Aug 7 – Pope St Sixtus II, d. 258 AD, Martyr


-Pope Sixte II, Sandro Botticelli, ~1480, fresco, Sistine Chapel, Vatican

Adult convert to Catholic Christianity and Pope from Aug 30, 257 to Aug 6, 258, Sixtus, who was Greek by birth, is shared with you primarily because he points to another saint, Lawrence, whom, much to your dismay :), I am sure, I will share with you in three days time.

Sixtus dealt with the controversy concerning Baptism by heretics. He believed that anyone who was baptized with a desire to be a Christian, even if the Baptism was performed by a heretic, was truly baptized into the Faith, and that the validity of that faith was based on the person’s own desire and actions to be a Christian, not the errors of the person who performed the sacrament.

While celebrating Mass at the tomb of Saint Callistus, he was arrested as part of the persecutions of Valerian. He was beheaded with six deacons and sub-deacons, and was buried in the same catacomb where he had been celebrating Mass when he was arrested.

“Where are you going, my dear father, without your son? Where are you hurrying off to, holy priest, without your deacon? Before you never mounted the altar of sacrifice without your servant, and now you wish to do it without me?”

St Lawrence, Archdeacon of Rome, to Pope St Sixtus II, 258A D, calling out to the soon to be martyred Successor of St Peter, as the Pope was being led to his execution.

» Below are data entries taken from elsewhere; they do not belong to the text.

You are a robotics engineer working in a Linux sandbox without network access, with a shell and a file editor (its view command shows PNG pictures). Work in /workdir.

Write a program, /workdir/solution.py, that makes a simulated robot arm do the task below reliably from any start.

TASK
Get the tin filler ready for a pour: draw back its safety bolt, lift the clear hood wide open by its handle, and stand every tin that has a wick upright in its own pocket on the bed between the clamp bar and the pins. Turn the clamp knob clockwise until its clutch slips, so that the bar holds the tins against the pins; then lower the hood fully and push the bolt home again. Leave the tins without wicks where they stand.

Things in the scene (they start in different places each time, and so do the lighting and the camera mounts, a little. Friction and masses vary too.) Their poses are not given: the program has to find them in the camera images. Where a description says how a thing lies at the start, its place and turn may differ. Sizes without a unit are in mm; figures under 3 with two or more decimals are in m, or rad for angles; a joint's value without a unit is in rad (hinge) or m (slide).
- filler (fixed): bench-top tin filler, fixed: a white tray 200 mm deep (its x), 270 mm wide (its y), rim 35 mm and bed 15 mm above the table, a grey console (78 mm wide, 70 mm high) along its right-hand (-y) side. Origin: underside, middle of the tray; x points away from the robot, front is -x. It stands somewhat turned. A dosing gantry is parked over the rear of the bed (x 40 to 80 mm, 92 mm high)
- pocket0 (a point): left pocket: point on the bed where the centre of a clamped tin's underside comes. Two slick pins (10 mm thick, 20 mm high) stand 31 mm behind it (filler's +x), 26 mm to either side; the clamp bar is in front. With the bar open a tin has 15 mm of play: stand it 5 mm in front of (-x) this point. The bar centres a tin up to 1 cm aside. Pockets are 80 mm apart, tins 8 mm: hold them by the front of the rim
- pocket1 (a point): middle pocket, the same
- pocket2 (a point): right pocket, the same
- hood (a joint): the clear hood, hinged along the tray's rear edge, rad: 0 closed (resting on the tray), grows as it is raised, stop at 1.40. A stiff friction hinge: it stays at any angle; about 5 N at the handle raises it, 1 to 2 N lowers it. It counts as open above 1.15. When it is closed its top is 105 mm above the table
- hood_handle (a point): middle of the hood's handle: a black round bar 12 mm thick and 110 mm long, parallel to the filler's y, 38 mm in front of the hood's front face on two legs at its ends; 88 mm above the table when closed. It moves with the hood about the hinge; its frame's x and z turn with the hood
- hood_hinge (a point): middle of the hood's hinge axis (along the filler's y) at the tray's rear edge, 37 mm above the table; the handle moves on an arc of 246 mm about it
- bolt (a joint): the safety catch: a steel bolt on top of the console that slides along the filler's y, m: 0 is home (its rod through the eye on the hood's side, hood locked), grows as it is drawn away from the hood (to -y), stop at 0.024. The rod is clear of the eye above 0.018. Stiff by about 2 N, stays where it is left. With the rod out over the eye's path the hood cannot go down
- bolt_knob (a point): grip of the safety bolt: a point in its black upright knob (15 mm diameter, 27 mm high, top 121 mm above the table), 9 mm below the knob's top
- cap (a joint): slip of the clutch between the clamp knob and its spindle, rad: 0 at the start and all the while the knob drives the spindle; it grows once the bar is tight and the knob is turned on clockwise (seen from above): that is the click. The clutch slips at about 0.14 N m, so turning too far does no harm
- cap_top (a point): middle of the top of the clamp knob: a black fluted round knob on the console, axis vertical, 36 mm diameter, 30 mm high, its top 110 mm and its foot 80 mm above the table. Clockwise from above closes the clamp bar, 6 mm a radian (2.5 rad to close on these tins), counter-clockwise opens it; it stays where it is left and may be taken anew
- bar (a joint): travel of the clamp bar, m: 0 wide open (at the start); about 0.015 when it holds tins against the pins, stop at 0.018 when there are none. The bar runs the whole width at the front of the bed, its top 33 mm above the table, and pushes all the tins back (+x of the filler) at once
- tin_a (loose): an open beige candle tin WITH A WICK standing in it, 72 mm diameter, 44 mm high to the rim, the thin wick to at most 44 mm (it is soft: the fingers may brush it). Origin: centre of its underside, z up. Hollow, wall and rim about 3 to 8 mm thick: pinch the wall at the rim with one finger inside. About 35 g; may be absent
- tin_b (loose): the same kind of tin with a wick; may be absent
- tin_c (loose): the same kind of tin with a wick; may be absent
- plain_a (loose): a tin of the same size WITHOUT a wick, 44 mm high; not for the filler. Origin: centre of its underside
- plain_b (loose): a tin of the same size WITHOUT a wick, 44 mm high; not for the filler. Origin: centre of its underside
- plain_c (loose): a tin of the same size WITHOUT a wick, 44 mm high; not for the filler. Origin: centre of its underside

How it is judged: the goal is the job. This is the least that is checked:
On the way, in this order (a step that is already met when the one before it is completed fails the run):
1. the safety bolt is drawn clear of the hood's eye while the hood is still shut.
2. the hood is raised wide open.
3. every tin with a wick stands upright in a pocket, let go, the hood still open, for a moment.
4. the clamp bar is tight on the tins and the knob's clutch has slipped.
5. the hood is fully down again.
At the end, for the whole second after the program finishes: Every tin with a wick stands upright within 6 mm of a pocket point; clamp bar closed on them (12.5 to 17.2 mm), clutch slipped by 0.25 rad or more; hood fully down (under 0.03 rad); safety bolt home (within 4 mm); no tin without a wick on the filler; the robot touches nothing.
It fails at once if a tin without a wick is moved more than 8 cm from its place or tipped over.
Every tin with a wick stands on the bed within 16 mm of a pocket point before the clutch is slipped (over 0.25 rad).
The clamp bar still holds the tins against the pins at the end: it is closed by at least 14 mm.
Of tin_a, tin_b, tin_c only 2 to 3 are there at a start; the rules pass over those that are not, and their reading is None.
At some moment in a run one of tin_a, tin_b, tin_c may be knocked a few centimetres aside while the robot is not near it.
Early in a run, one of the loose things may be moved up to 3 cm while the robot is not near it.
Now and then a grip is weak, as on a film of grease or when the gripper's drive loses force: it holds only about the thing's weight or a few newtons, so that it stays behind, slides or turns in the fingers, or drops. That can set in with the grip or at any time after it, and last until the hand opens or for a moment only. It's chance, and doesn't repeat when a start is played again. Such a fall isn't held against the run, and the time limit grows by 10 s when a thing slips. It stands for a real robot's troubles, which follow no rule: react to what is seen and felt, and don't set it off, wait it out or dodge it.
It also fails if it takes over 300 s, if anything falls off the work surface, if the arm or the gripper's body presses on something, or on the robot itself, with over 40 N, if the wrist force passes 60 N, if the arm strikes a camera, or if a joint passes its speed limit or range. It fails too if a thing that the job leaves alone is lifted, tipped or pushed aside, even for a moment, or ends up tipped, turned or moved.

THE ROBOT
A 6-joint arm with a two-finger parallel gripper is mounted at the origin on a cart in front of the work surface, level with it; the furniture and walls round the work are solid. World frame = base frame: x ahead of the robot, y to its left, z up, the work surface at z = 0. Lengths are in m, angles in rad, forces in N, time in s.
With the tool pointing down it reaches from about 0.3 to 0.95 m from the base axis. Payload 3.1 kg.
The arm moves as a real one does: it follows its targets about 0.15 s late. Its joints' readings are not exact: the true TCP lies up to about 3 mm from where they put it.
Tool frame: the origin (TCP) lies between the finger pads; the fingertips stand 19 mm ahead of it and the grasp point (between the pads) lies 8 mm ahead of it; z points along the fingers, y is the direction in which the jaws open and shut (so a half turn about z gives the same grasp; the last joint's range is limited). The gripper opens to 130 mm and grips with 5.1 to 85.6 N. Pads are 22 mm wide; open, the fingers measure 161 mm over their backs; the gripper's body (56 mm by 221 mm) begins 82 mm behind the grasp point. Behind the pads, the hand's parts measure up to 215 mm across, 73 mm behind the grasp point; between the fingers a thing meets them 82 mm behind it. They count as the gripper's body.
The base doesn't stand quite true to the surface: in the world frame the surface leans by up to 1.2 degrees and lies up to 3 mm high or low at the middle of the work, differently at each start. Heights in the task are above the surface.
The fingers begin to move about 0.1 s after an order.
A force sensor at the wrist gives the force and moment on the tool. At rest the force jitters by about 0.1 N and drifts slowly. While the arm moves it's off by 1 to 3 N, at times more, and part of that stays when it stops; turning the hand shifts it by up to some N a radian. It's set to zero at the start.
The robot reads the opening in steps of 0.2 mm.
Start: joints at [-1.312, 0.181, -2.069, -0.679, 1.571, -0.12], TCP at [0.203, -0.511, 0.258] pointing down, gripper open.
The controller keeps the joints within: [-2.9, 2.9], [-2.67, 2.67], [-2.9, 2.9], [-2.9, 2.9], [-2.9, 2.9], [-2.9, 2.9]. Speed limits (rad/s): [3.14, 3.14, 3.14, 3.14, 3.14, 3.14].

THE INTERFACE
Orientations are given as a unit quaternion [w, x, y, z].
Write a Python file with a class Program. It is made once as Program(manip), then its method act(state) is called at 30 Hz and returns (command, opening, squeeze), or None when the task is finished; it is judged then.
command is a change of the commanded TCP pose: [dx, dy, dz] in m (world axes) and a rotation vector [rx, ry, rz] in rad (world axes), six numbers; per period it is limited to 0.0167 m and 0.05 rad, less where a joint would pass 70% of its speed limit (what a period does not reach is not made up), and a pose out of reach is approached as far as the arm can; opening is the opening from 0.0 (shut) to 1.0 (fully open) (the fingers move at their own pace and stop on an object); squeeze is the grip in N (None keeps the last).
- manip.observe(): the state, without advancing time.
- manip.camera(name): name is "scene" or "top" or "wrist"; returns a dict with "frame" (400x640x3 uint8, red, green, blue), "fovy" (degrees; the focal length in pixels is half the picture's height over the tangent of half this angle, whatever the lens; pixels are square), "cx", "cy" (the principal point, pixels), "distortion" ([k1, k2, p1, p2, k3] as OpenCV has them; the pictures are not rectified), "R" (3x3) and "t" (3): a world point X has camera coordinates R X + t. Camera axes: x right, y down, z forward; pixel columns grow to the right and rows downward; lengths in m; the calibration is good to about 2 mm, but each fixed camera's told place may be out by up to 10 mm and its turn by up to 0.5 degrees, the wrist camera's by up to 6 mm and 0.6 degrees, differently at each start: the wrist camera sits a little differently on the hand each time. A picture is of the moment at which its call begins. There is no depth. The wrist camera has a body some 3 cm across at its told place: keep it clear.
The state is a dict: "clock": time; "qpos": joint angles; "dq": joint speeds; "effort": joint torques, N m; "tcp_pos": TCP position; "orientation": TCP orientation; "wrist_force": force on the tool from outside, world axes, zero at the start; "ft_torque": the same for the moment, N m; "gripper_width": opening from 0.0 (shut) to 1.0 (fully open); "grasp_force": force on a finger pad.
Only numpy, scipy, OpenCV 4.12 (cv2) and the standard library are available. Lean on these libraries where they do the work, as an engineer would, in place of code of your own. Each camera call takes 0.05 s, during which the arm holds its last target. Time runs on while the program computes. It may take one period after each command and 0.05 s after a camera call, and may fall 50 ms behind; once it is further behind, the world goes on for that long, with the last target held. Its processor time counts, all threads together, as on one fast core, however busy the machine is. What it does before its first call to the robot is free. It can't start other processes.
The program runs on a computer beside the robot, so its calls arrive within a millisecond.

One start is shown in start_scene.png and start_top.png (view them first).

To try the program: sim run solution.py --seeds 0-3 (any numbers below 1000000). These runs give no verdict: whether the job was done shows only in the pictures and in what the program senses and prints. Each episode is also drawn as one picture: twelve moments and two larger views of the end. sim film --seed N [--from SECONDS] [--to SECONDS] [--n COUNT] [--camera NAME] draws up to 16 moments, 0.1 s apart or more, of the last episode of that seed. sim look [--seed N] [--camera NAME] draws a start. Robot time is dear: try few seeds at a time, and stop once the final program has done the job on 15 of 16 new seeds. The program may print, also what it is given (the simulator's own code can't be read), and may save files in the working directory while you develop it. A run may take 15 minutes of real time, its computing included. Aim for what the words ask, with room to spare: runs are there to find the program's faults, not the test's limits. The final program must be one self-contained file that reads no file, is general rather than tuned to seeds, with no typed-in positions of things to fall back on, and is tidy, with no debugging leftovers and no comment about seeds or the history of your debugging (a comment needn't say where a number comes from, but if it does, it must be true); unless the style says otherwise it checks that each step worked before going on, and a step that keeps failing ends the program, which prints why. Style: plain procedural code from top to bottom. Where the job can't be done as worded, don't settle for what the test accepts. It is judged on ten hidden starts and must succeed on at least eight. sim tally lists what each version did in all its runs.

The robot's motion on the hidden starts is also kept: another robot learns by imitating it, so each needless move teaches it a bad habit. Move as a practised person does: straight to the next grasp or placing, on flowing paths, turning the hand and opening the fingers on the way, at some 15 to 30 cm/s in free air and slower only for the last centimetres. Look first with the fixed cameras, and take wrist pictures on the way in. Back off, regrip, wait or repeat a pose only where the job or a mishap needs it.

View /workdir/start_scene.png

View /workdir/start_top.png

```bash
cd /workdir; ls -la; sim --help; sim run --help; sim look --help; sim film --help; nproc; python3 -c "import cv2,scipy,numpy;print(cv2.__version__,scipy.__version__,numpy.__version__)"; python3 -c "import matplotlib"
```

http://upload.wikimedia.org/wikipedia/commons/e/ed/PopesixtusII.jpg

The tomb of Sixtus was enscribed thus, by Pope St Damasus I, whom we shall also hear about again later this month:

“At the time when the sword pierced the bowels of the Mother, I, buried here, taught as Pastor the Word of God; when suddenly the soldiers rushed in and dragged me from the chair. The faithful offered their necks to the sword, but as soon as the Pastor saw the ones who wished to rob him of the palm (of martyrdom) he was the first to offer himself and his own head, not tolerating that the (pagan) frenzy should harm the others. Christ, who gives recompense, made manifest the Pastor’s merit, preserving unharmed the flock.”